Truist Securities adjusted its price objective for Intel Corporation (NASDAQ: INTC) upward to $49.00 from the prior level of $39.00, while retaining a Hold rating on the chip manufacturer’s stock. At the time of this update, Intel shares are trading at approximately $54.32, remaining just under 1% beneath its recent 52-week peak of $54.60. The stock has surged impressively by 15.67% during the past seven days. According to proprietary valuations from InvestingPro, Intel's current valuation appears elevated compared to its estimated fair value.

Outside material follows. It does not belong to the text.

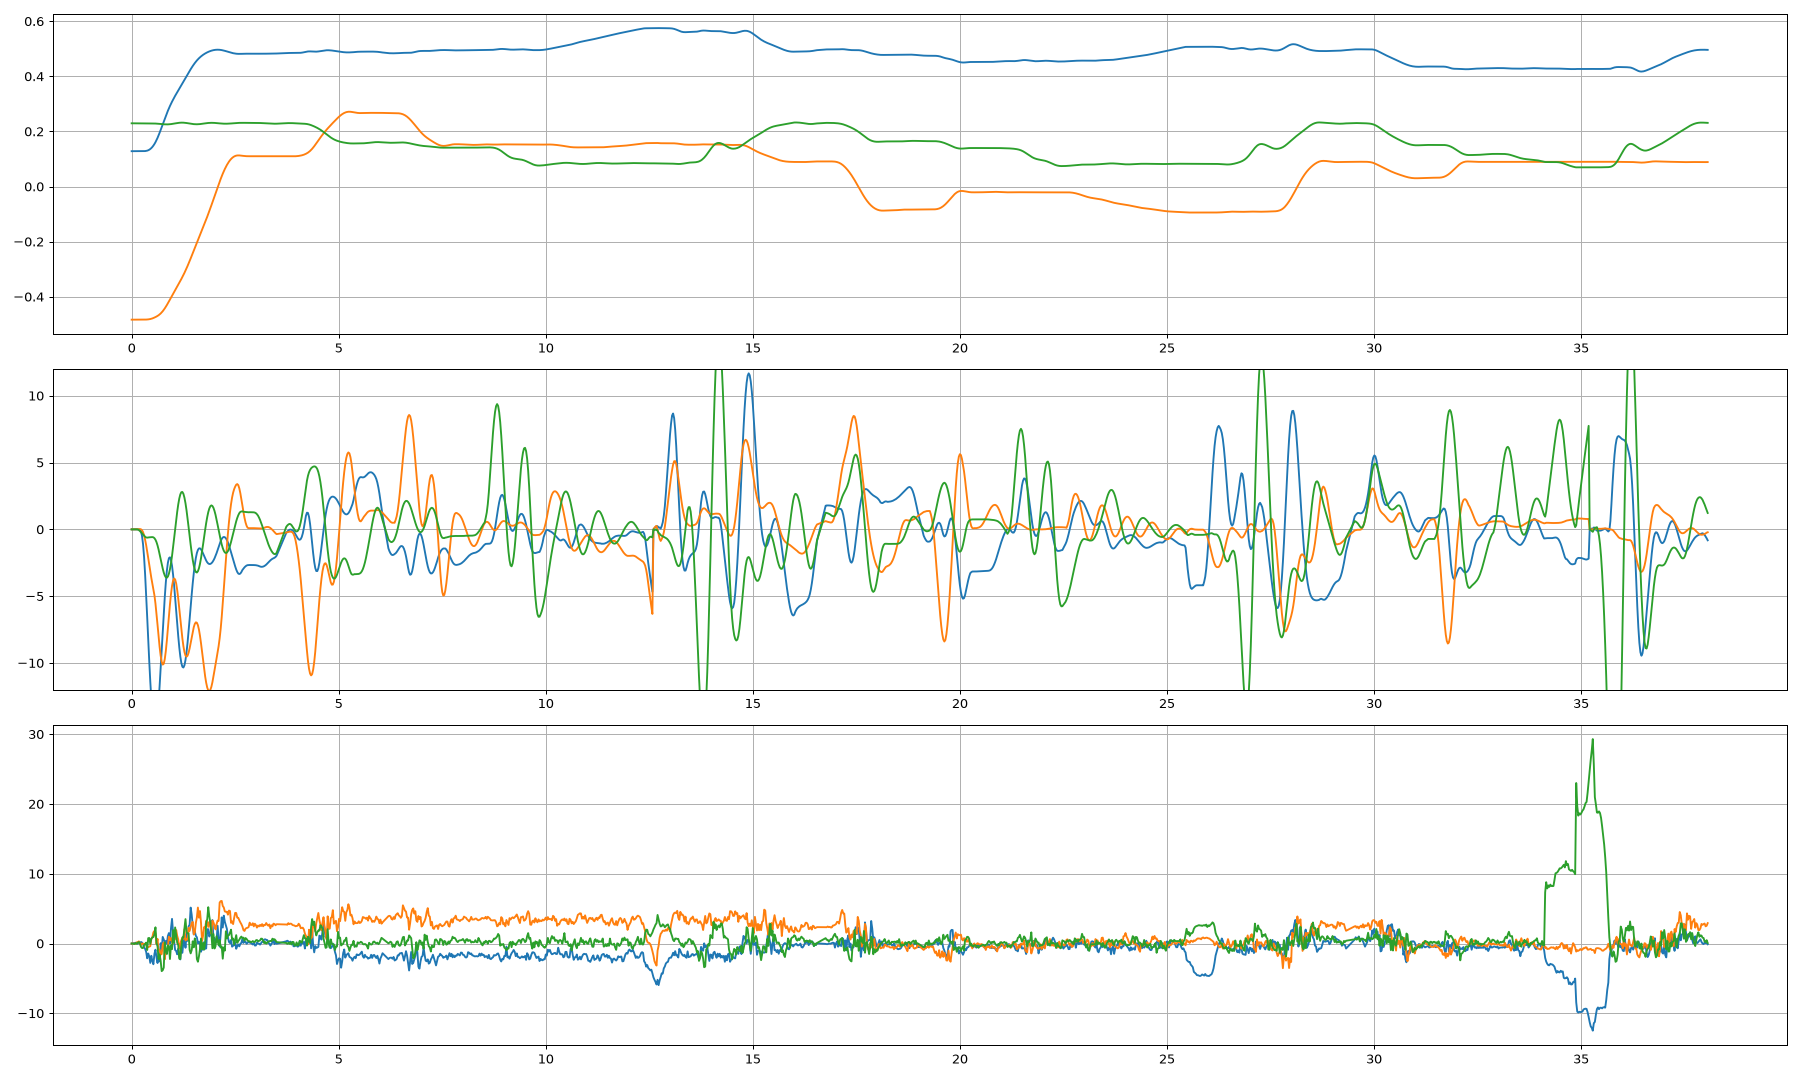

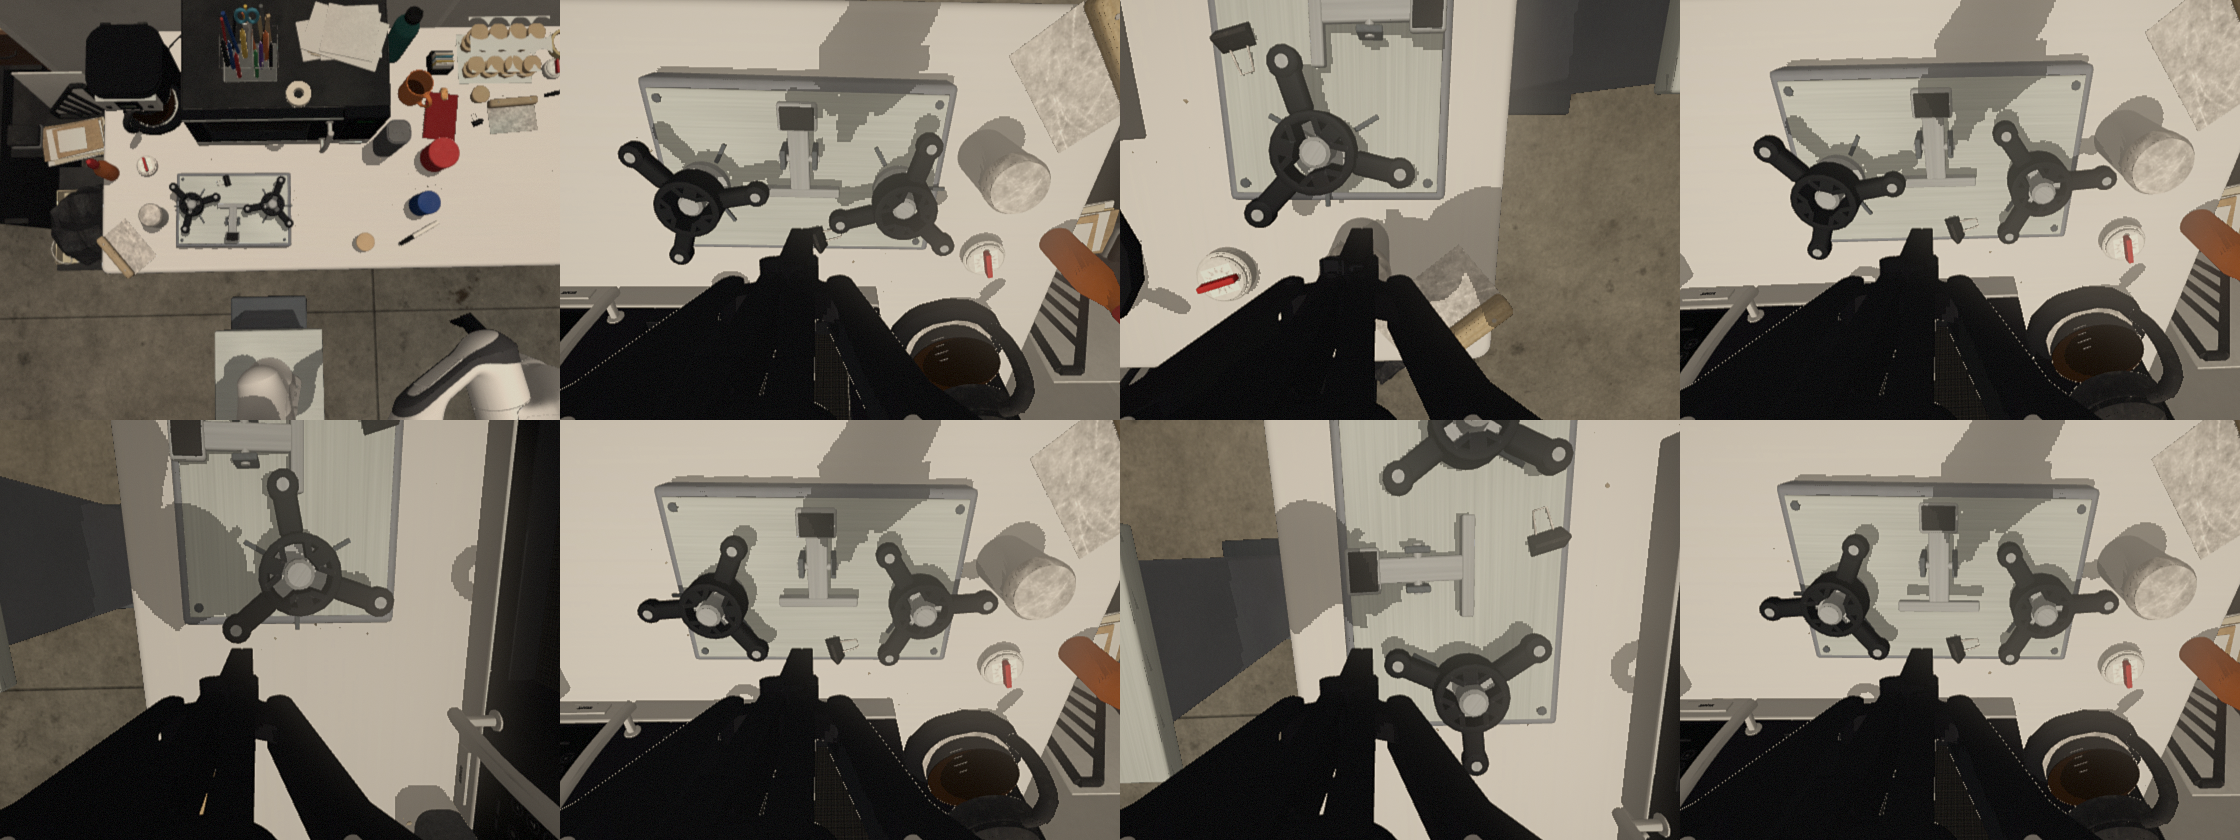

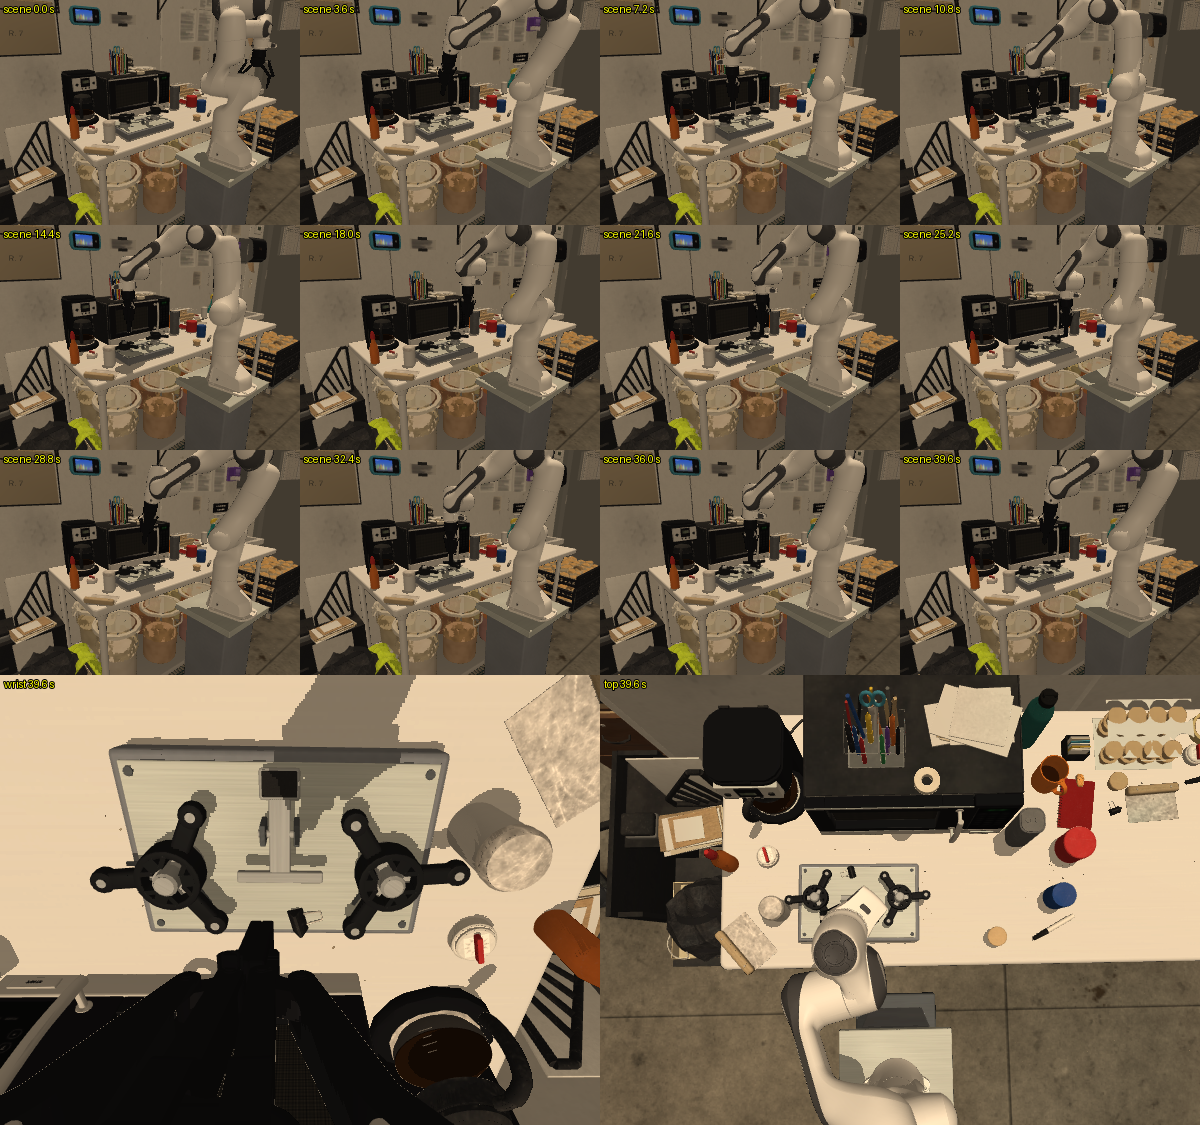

Intel has surpassed analyst expectations for the fourth quarter, demonstrating notable strength in Data Center and Artificial Intelligence (DCAI) segment revenues, along with improved margins and earnings per share metrics. However, despite these better-than-anticipated results, the company’s guidance for the first quarter falls significantly short of consensus projections, reflecting ongoing operational challenges stemming from supply bottlenecks and elevated cost structures.
Truist highlights that the company has adopted a more optimistic tone regarding demand dynamics and reported progress toward securing an external customer for its 14a process node manufacturing. This positive shift in the outlook for the 14a foundry ramp-up is chiefly responsible for the increased price target. Notably, Intel's Price-to-Earnings (P/E) ratio stands at a strikingly high 1200, indicating substantial investor enthusiasm despite recent profitability being modest at only $0.05 per share over the previous year.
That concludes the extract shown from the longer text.